At a $69,000 income level with monthly costs of $3,000 in Tokyo, you are saving roughly $2,750 per month while living in one of the world’s most fascinating cities. The tax exemption on foreign income adds further financial benefit compared to simply becoming a tax resident.
The 90-Day Tourist Alternative
Japan grants visa-free entry for 90 days to citizens of 68 countries. Many digital nomads enter on this basis, work remotely during their stay, and leave before the 90 days expire. This approach avoids the income requirement entirely and costs nothing beyond the flight.
The limitations are real though. Ninety days is barely enough time to settle into Japanese life, and the single-entry constraint of the tourist visa means you cannot easily hop to South Korea for a weekend and return. Extended stays require visa runs, which in Japan’s case means leaving the country and re-entering, a process that immigration officials may eventually question if patterns suggest permanent residence.
The tax situation on tourist entry is also murkier. While Japan generally does not pursue tax on tourist visa holders who stay under 183 days, the legal framework does not explicitly exempt remote work income earned while physically in Japan. The digital nomad visa provides explicit clarity that tourist entry does not.
Practical Considerations
Japan’s infrastructure for remote work is excellent in ways that matter daily. WiFi speeds in major cities are among the fastest in Asia. Most cafes welcome extended laptop sessions (with the cultural expectation that you order periodically). Coworking spaces are well-equipped if somewhat small by Western standards. Mobile data is fast and affordable through providers like Sakura Mobile or IIJmio.

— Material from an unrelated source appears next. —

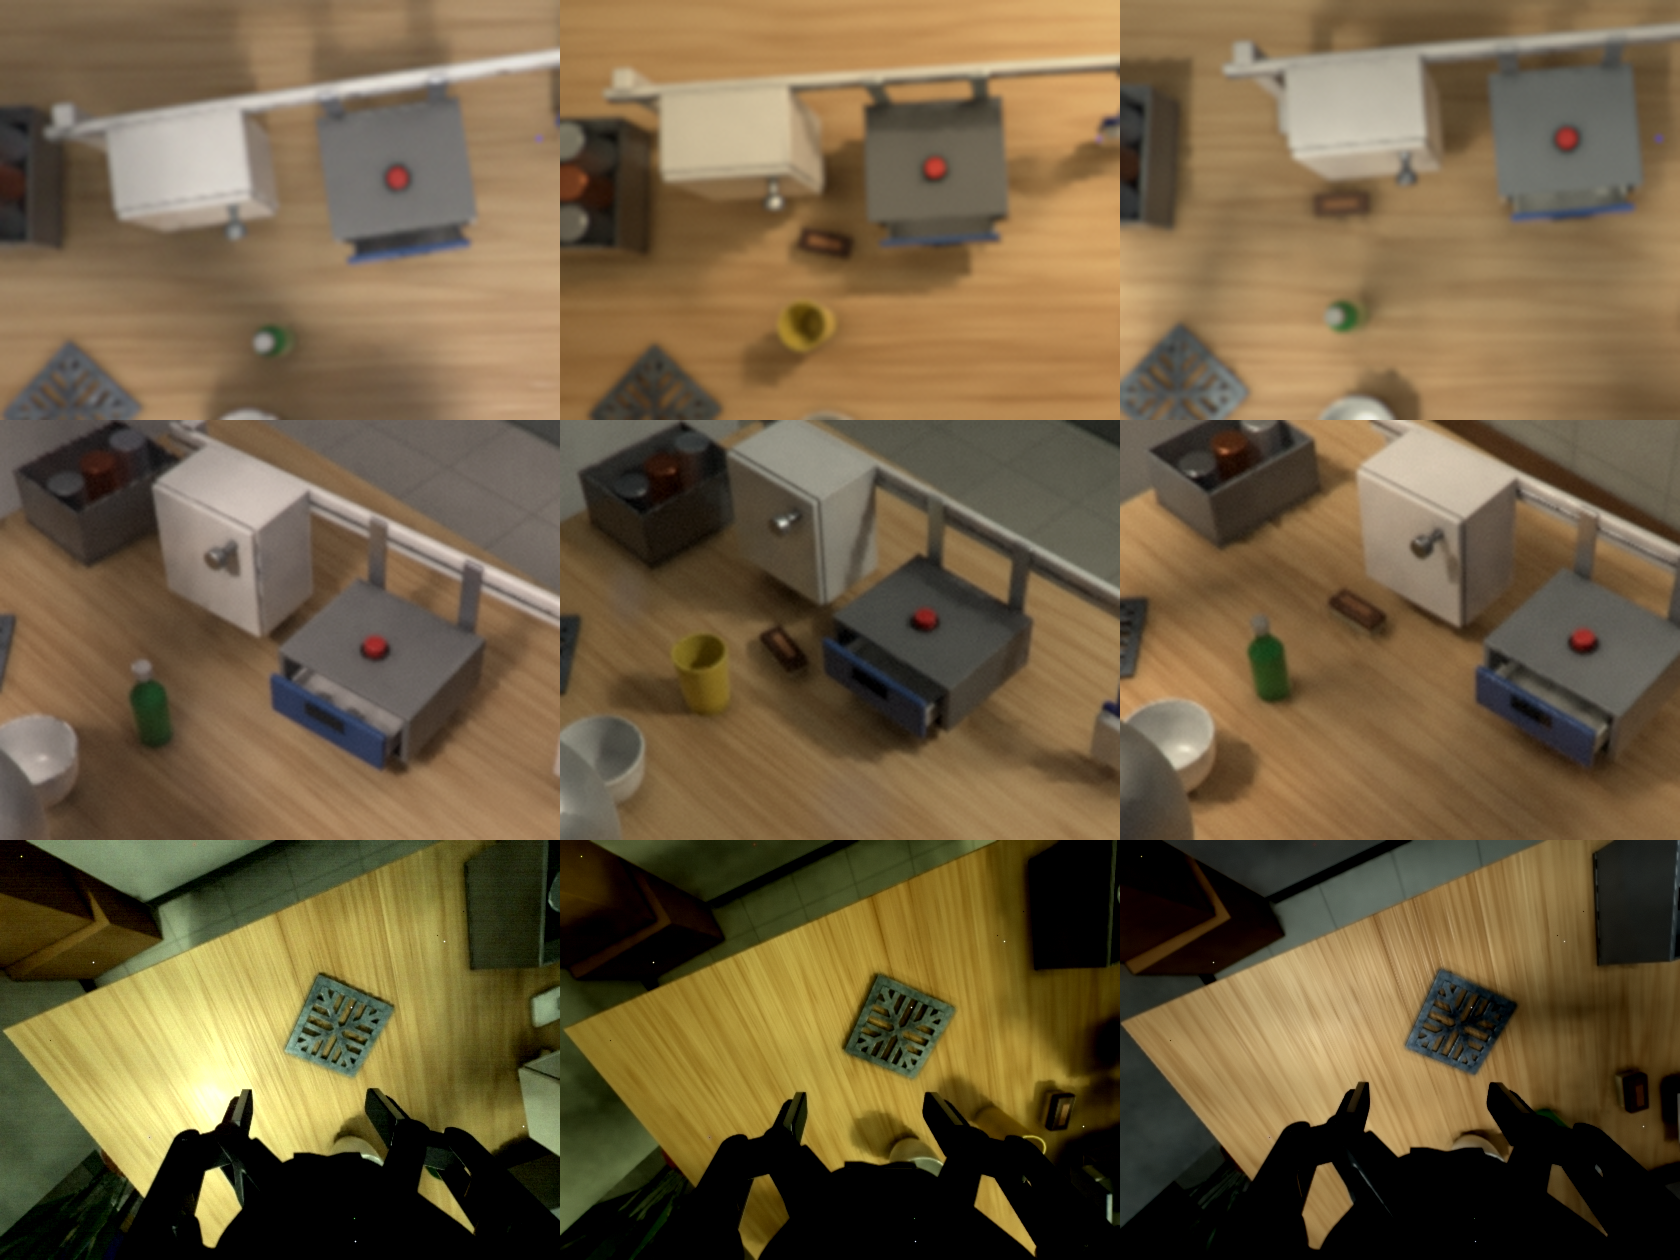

The language barrier is significant but manageable. Google Translate handles daily interactions, and major cities have enough English signage and English-speaking service staff for basic navigation. Building deeper connections requires Japanese language effort, which many nomads find rewarding but time-intensive.
Safety is exceptional. Japan consistently ranks among the safest countries in the world, and the practical experience matches the statistics. Walking alone at any hour in any neighborhood of any major city is unremarkable. This safety level is something nomads from certain backgrounds find genuinely life-changing.
The food alone justifies extended stays for many people. The quality, variety, and affordability of Japanese food at every price point, from $5 ramen to $15 lunch sets to world-class omakase, is genuinely unmatched. Convenience stores offer fresh, well-prepared meals for $3 to $5 that would qualify as decent restaurant food in most other countries.
Who Should Apply
The Japan digital nomad visa makes sense if you earn above the threshold, plan to stay three to six months, want legal clarity on your work and tax status, and value the certainty of knowing your presence is fully authorized.
It does not make sense if you plan a short trip under 90 days (tourist entry is simpler), if your income is below or near the threshold (the stress of qualification is not worth a six-month visa), or if you are primarily motivated by cost savings (cheaper destinations offer similar or better value for lower earners).
The visa’s real value proposition is for people who want to deeply experience Japan rather than briefly visit it. Six months allows you to develop routines, pick up conversational Japanese, explore beyond the tourist circuits, and engage with the country at a pace that transforms a trip into a chapter of your life.
For that specific experience, the $69,000 income requirement is not a barrier but a filter. Japan is offering an extended invitation to professionals who can sustain themselves comfortably, and the resulting nomad community tends to be older, more established, and more invested in genuine cultural engagement than the budget backpacker crowd at Southeast Asian hostels.